I get the jitters on race days. I get fidgety. My pulse quickens. I break out in a nervous sweat. My mind jumps all over the course, from start to finish, where attacks happen, what corners are railed, where to mash on the pedals, and when and the sprint to the finish line unfolds.
I’m a wreck.
But the funny thing is, I get the jitters after the race is over, not before. Like, from the moment my head hits the pillow, and for the next three hours of tossing and turning -- every single detail of the race goes through my head. Over and over again.

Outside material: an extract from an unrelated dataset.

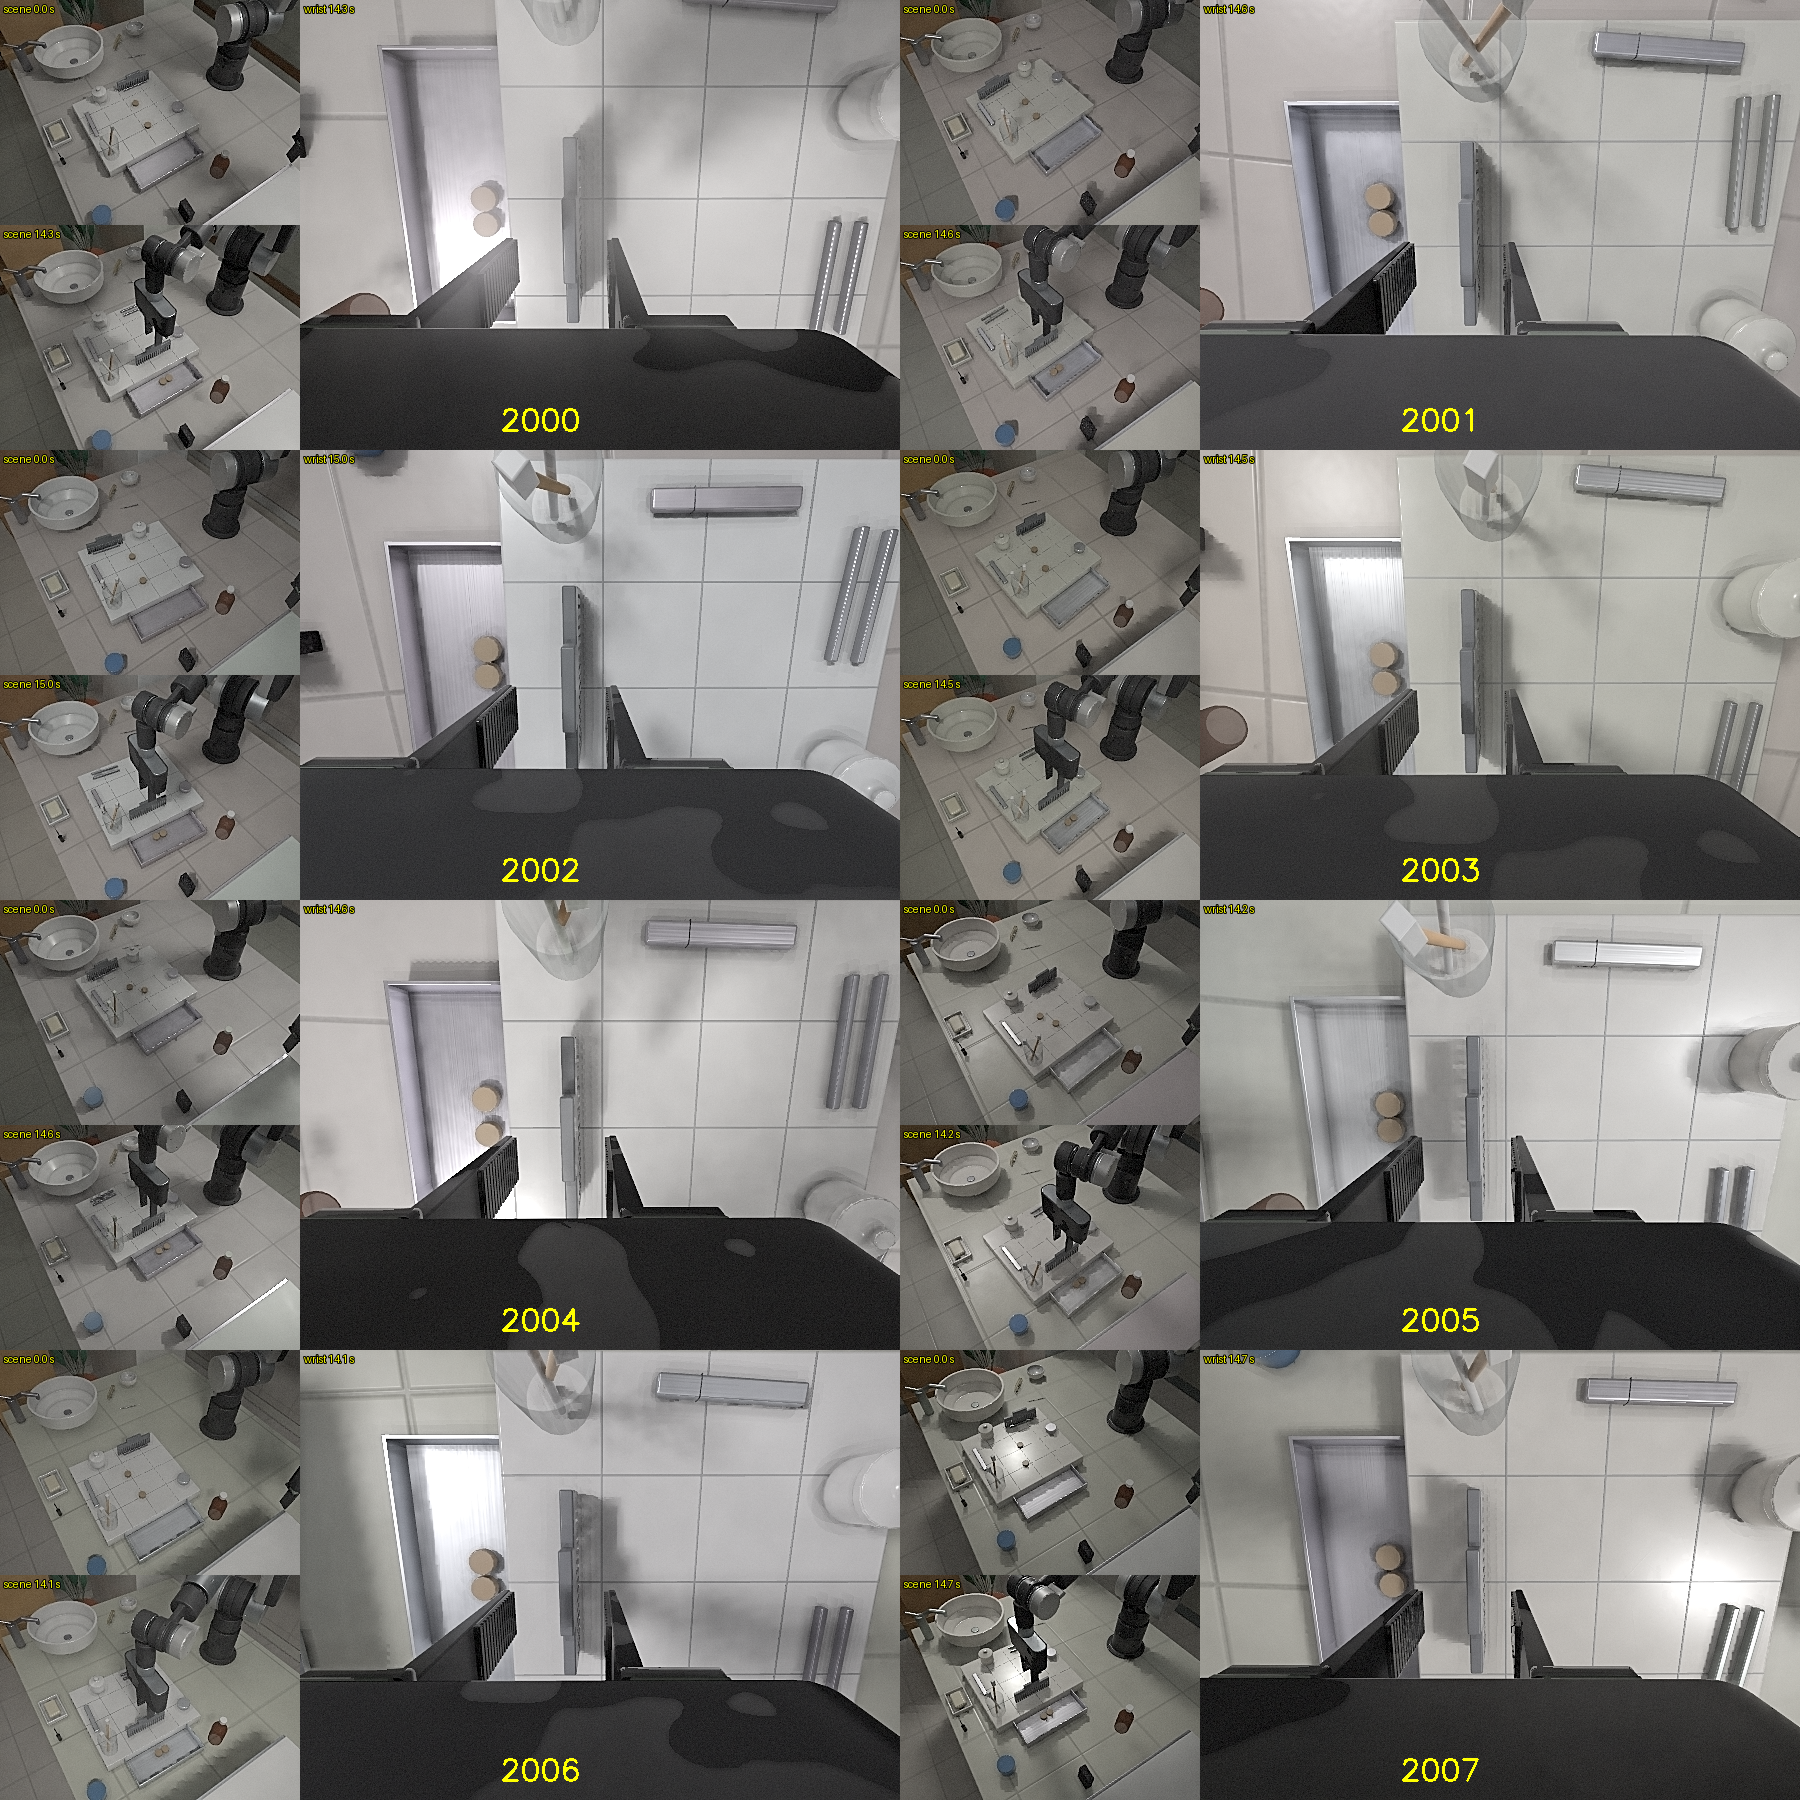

Like I said, I'm good before the race starts. But many of you suffer from pre-race jitters that manifest into stomach issues. I've witnessed what you do to port-a-potties that were immaculate 90 minutes before the race gun. I don't have that problem. Heck, some of you were laughing at me when I rolled up to the starting line while stuffing French fries in my pie hole. Indeed, I've got an iron gut from the warm up to the finish.
But post-race jitters are the problem for me. No, scratch that. Let’s call a spade a spade: it’s not just simple jitters; it's an adrenal gland kicking nightmare.
I don’t know about you, but when I’m trying to fall asleep, all I see is Lee Bumgarner repeatedly attacking and counter attacking the pack. It seems to take forever, but eventually, like the boogie man of your worst dreams, one of Bumgarner’s attacks finally breaks him free with a few chasers jumping in pursuit.
Now here’s the thing. Even in my sleepy, half-stupor consciousness, my brain makes the connection that though Bumgarner’s up the road, the race is on a short, closed-circuit course. Then somewhere from the crusty crags of my cerebellum I hear John Lefler’s omniscient voice: “if you’re lapped, you’ll be pulled from the race.”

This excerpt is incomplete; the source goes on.